As I'm writing this, spring has arrived and the days are finally getting brighter earlier (which is a delight when you're trying to tell your body to just go to sleep at 7 or half 7 in the morning) but I don't think I've ever felt quite as pale as I do right now. Working nights has meant going to work in the dark, working in the dark, going home in the dark, sleeping and waking up to perhaps an hour, an hour and a half of "daylight" before it's dark again and the routine starts again. We're probably hugely lacking in Vit D right now but we're hoping to make up for that pretty soon.
We chose to work with animals on a farm rather than pick fruit as the stories we'd heard or read weren't too fantastic, and although I'm sure our experience doesn't even exist on the 'sh*t jobs to do to get your 2nd year visa scale', it hasn't come without its own trials and tribulations. Like many jobs, there is the normal cr*p to deal with. People. Hours. People...(hang on, I think I may have already said that) but this job came with some additional cr*p. Never in my whole life have I been in such close proximity to pretty much all cow-related bodily fluids. Grown-up cow sh*t, baby cow sh*t, wee, afterbirth, you name it, my face has been too close to it.

I've spent the last 3 months perfecting my ninja dodging skills to the Matrix level in order to avoid the plethora of poop.

The classic cow pat, while it mostly lands in one spot, it drops with such a massive force, splash back is highly likely. 
The sh*t shower. Coming out with a pressure you would consider pretty good if it were water from a shower, it coats everything. If you're really lucky, when multiple cows in a row perform this action, it's almost like being in the open showers at a swimming pool, splashed from every angle. This motion is often referred to as a 'poonami'.
The explosive, homing-missile sh*t fart. Every so often you catch the tail raising and feel just confident enough to move back in order to avoid the oncoming yellowy-brown tidal waves. Sometimes, you even get cocky when the first splat just missed you and then you head for cover. But just as you start to feel safe, you're not. Out of nowhere, come the explosive, homing-missile sh*t farts. Disguised as a fart, the projectile sh*t is powerful enough to smack you face on from even the farthest distance that you can take cover; the sh*t will find you.
The wee-sh*ts. When the sh*t showers aren't covering enough area to douse all within its path, there comes the wee-sh*ts. More liquid than solid, the high-pressured sprinkler sh*t will continue to drip from the protective bars long after the culprit has moved on. 
Baby cow sh*t. Like something out of a horror movie, or a million bugs smooshed together, this gloopy yellow mess is perhaps the worst of all. It genuinely looks like an alien has exploded on you and stinks like something else.
And the smell lingers. The vile hydrogen-peroxide-y stench from their pee mixed with the pat-splash odours hits us smack in the face every time that we get changed into our work clothes and slowly wafts around our room between shifts (thank heavens for Fabreeze!). Even washing them doesn't quite make them fresh as our washing machine only uses cold, bore water, so we've come to accept that we probably stink every time we head to civilisation to buy food.

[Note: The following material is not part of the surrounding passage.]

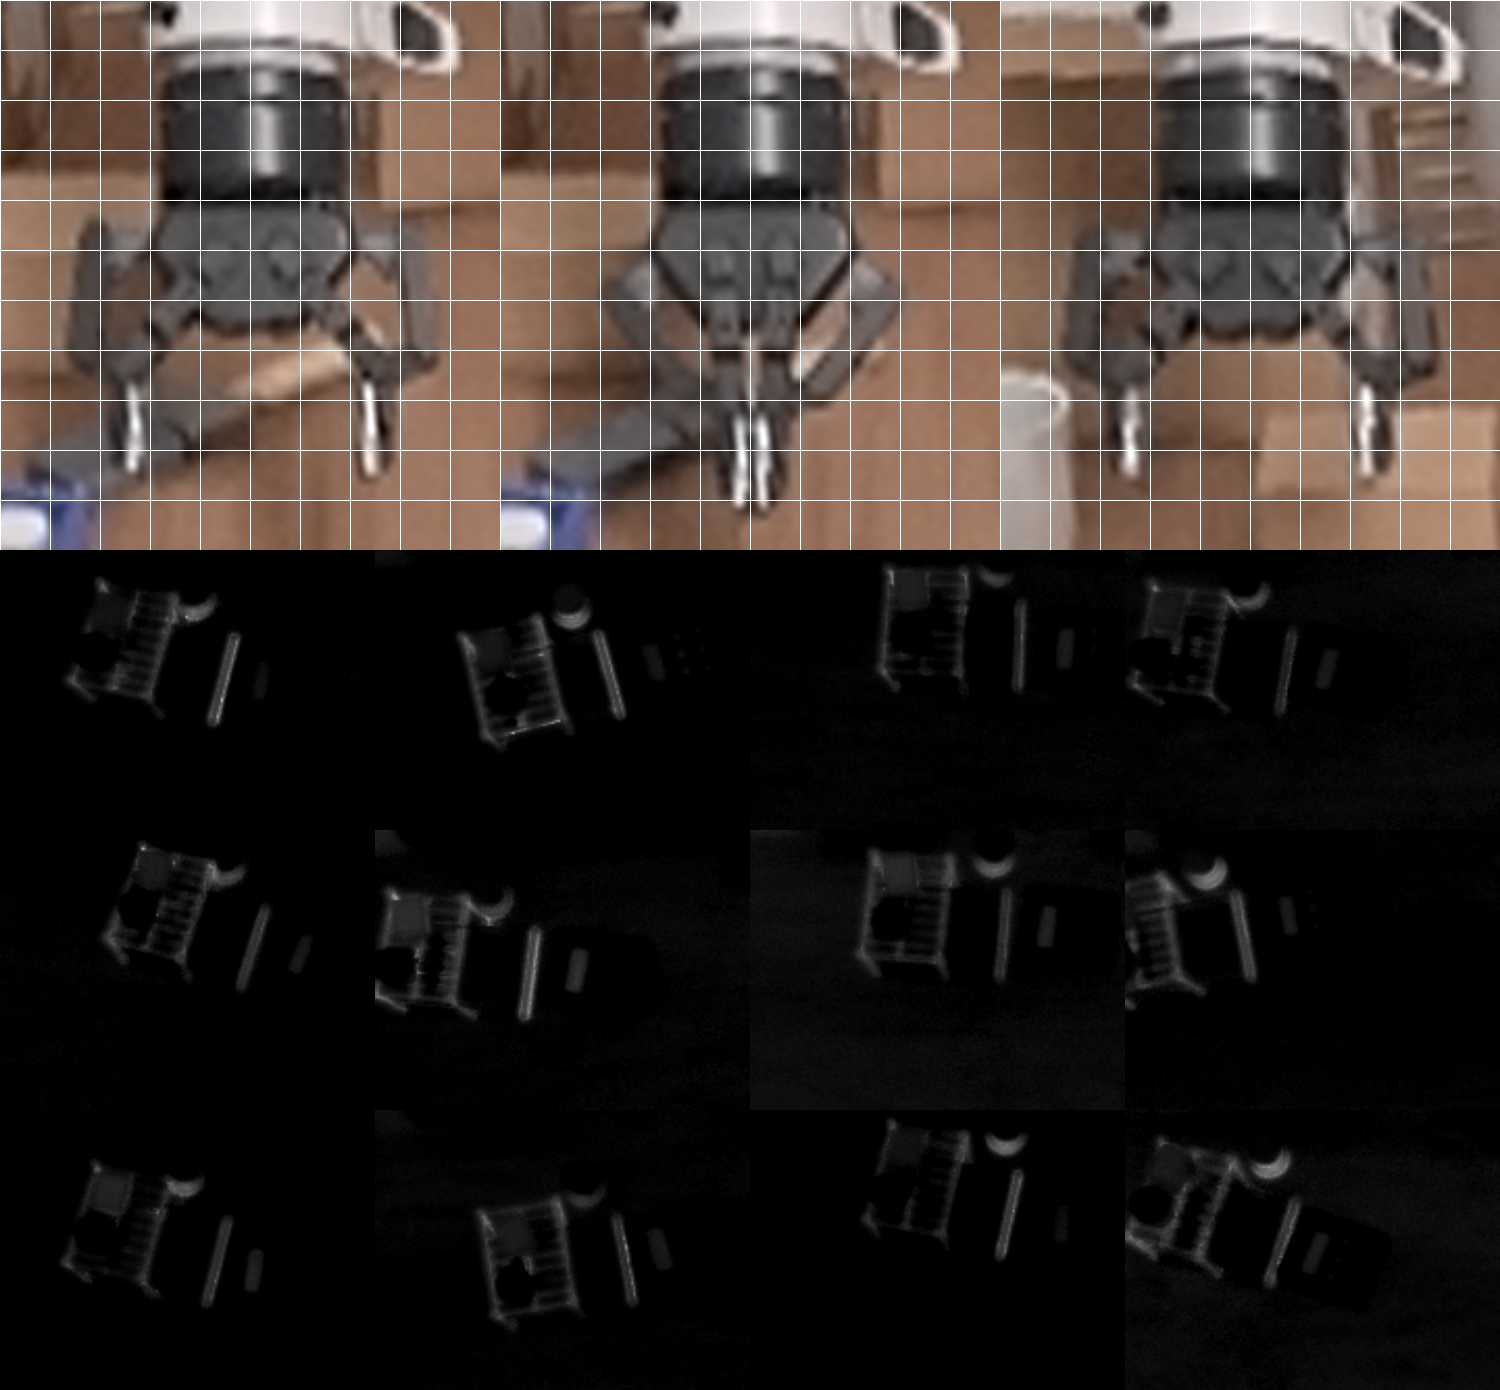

We managed to arrive here just before peak calving season and have become unqualified cow midwives over the course of the last month or so, which like the human version I'm sure, has had it's up and down moments. It hasn't been all pretty but seeing the huge bundles of fluff bouncing around the paddocks is always a delight.

It's been a long three months living on the farm. Like the extra year of uni shared house living that I never wanted. There have been red-backs; many unwashed cups and bowls (for days, possibly weeks on end); games of toilet roll chicken; passive-aggressive door slamming; food theft; cold water clothes washes; salty showers; and dead mice. But in the middle of it all came a (albeit temporary) blossoming romance with horrendous TV programs and making a new travel companion so it certainly could have been worse.